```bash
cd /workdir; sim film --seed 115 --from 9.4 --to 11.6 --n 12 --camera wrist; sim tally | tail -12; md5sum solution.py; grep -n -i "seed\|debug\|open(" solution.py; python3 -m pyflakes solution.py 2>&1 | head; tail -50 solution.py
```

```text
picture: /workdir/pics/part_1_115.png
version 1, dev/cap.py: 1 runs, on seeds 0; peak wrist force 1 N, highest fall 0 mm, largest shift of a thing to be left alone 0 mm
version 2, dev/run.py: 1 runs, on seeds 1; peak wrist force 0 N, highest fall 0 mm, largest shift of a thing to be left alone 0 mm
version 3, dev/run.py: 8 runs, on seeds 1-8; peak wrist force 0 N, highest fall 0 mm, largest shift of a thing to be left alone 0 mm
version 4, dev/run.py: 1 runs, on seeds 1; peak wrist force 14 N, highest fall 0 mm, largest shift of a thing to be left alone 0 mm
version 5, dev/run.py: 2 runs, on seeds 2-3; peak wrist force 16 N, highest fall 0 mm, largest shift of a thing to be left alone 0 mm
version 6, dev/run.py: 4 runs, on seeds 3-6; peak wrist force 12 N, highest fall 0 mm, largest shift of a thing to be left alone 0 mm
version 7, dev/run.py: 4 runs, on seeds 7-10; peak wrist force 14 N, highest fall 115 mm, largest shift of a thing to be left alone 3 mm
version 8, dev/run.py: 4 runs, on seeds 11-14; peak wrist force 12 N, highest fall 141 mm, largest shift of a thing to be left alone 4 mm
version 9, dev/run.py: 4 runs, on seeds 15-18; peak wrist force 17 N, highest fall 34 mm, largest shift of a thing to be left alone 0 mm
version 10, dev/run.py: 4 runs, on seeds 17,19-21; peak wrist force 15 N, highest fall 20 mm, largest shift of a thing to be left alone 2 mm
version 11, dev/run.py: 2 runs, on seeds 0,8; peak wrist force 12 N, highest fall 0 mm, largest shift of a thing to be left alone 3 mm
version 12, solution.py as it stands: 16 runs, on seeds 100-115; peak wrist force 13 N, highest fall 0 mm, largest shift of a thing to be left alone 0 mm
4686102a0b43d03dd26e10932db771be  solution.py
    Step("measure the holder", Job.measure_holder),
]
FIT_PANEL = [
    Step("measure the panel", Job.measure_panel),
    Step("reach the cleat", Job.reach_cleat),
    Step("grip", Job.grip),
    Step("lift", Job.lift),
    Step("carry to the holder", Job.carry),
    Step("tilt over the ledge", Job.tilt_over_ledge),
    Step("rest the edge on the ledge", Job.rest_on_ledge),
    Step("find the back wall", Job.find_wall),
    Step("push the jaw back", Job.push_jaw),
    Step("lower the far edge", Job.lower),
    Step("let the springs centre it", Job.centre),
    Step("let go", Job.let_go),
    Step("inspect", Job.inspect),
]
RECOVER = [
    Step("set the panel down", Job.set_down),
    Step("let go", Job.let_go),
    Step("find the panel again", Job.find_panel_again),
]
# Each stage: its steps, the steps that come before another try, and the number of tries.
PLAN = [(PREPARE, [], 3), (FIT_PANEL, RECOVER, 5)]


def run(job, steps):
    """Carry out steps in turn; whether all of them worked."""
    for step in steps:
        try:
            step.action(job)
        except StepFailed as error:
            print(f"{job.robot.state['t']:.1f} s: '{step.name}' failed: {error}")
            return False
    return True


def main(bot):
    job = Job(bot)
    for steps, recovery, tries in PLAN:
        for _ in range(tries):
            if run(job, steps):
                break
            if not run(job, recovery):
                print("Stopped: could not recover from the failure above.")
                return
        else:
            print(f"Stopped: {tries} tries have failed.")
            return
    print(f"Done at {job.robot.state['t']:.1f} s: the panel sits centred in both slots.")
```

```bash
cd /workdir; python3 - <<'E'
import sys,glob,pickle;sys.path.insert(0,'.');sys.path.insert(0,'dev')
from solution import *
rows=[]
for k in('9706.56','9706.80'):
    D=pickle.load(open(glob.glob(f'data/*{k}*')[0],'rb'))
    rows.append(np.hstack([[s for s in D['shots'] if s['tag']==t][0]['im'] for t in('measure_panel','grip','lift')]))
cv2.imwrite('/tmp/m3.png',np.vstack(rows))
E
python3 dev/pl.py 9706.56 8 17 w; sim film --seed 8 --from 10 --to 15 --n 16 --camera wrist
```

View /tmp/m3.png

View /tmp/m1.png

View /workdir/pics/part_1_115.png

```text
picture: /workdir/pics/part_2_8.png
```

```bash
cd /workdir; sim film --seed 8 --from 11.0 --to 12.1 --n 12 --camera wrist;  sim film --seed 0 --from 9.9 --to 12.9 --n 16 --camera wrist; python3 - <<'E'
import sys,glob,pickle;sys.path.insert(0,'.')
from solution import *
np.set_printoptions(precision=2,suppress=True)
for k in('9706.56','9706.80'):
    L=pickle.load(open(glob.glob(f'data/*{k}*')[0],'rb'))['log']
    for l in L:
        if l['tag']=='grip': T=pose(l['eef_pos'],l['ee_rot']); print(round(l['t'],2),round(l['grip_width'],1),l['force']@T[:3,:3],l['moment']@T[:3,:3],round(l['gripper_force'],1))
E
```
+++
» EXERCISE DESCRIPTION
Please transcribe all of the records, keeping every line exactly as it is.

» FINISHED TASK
```bash
cd /workdir; sim film --seed 115 --from 9.4 --to 11.6 --n 12 --camera wrist; sim tally | tail -12; md5sum solution.py; grep -n -i "seed\|debug\|open(" solution.py; python3 -m pyflakes solution.py 2>&1 | head; tail -50 solution.py
```

```text
picture: /workdir/pics/part_1_115.png
version 1, dev/cap.py: 1 runs, on seeds 0; peak wrist force 1 N, highest fall 0 mm, largest shift of a thing to be left alone 0 mm
version 2, dev/run.py: 1 runs, on seeds 1; peak wrist force 0 N, highest fall 0 mm, largest shift of a thing to be left alone 0 mm
version 3, dev/run.py: 8 runs, on seeds 1-8; peak wrist force 0 N, highest fall 0 mm, largest shift of a thing to be left alone 0 mm
version 4, dev/run.py: 1 runs, on seeds 1; peak wrist force 14 N, highest fall 0 mm, largest shift of a thing to be left alone 0 mm
version 5, dev/run.py: 2 runs, on seeds 2-3; peak wrist force 16 N, highest fall 0 mm, largest shift of a thing to be left alone 0 mm
version 6, dev/run.py: 4 runs, on seeds 3-6; peak wrist force 12 N, highest fall 0 mm, largest shift of a thing to be left alone 0 mm
version 7, dev/run.py: 4 runs, on seeds 7-10; peak wrist force 14 N, highest fall 115 mm, largest shift of a thing to be left alone 3 mm
version 8, dev/run.py: 4 runs, on seeds 11-14; peak wrist force 12 N, highest fall 141 mm, largest shift of a thing to be left alone 4 mm
version 9, dev/run.py: 4 runs, on seeds 15-18; peak wrist force 17 N, highest fall 34 mm, largest shift of a thing to be left alone 0 mm
version 10, dev/run.py: 4 runs, on seeds 17,19-21; peak wrist force 15 N, highest fall 20 mm, largest shift of a thing to be left alone 2 mm
version 11, dev/run.py: 2 runs, on seeds 0,8; peak wrist force 12 N, highest fall 0 mm, largest shift of a thing to be left alone 3 mm
version 12, solution.py as it stands: 16 runs, on seeds 100-115; peak wrist force 13 N, highest fall 0 mm, largest shift of a thing to be left alone 0 mm
4686102a0b43d03dd26e10932db771be  solution.py
    Step("measure the holder", Job.measure_holder),
]
FIT_PANEL = [
    Step("measure the panel", Job.measure_panel),
    Step("reach the cleat", Job.reach_cleat),
    Step("grip", Job.grip),
    Step("lift", Job.lift),
    Step("carry to the holder", Job.carry),
    Step("tilt over the ledge", Job.tilt_over_ledge),
    Step("rest the edge on the ledge", Job.rest_on_ledge),
    Step("find the back wall", Job.find_wall),
    Step("push the jaw back", Job.push_jaw),
    Step("lower the far edge", Job.lower),
    Step("let the springs centre it", Job.centre),
    Step("let go", Job.let_go),
    Step("inspect", Job.inspect),
]
RECOVER = [
    Step("set the panel down", Job.set_down),
    Step("let go", Job.let_go),
    Step("find the panel again", Job.find_panel_again),
]
# Each stage: its steps, the steps that come before another try, and the number of tries.
PLAN = [(PREPARE, [], 3), (FIT_PANEL, RECOVER, 5)]


def run(job, steps):
    """Carry out steps in turn; whether all of them worked."""
    for step in steps:
        try:
            step.action(job)
        except StepFailed as error:
            print(f"{job.robot.state['t']:.1f} s: '{step.name}' failed: {error}")
            return False
    return True


def main(bot):
    job = Job(bot)
    for steps, recovery, tries in PLAN:
        for _ in range(tries):
            if run(job, steps):
                break
            if not run(job, recovery):
                print("Stopped: could not recover from the failure above.")
                return
        else:
            print(f"Stopped: {tries} tries have failed.")
            return
    print(f"Done at {job.robot.state['t']:.1f} s: the panel sits centred in both slots.")
```

```bash
cd /workdir; python3 - <<'E'
import sys,glob,pickle;sys.path.insert(0,'.');sys.path.insert(0,'dev')
from solution import *
rows=[]
for k in('9706.56','9706.80'):
    D=pickle.load(open(glob.glob(f'data/*{k}*')[0],'rb'))
    rows.append(np.hstack([[s for s in D['shots'] if s['tag']==t][0]['im'] for t in('measure_panel','grip','lift')]))
cv2.imwrite('/tmp/m3.png',np.vstack(rows))
E
python3 dev/pl.py 9706.56 8 17 w; sim film --seed 8 --from 10 --to 15 --n 16 --camera wrist
```

View /tmp/m3.png

View /tmp/m1.png

View /workdir/pics/part_1_115.png

```text
picture: /workdir/pics/part_2_8.png
```

```bash
cd /workdir; sim film --seed 8 --from 11.0 --to 12.1 --n 12 --camera wrist;  sim film --seed 0 --from 9.9 --to 12.9 --n 16 --camera wrist; python3 - <<'E'
import sys,glob,pickle;sys.path.insert(0,'.')
from solution import *
np.set_printoptions(precision=2,suppress=True)
for k in('9706.56','9706.80'):
    L=pickle.load(open(glob.glob(f'data/*{k}*')[0],'rb'))['log']
    for l in L:
        if l['tag']=='grip': T=pose(l['eef_pos'],l['ee_rot']); print(round(l['t'],2),round(l['grip_width'],1),l['force']@T[:3,:3],l['moment']@T[:3,:3],round(l['gripper_force'],1))
E
```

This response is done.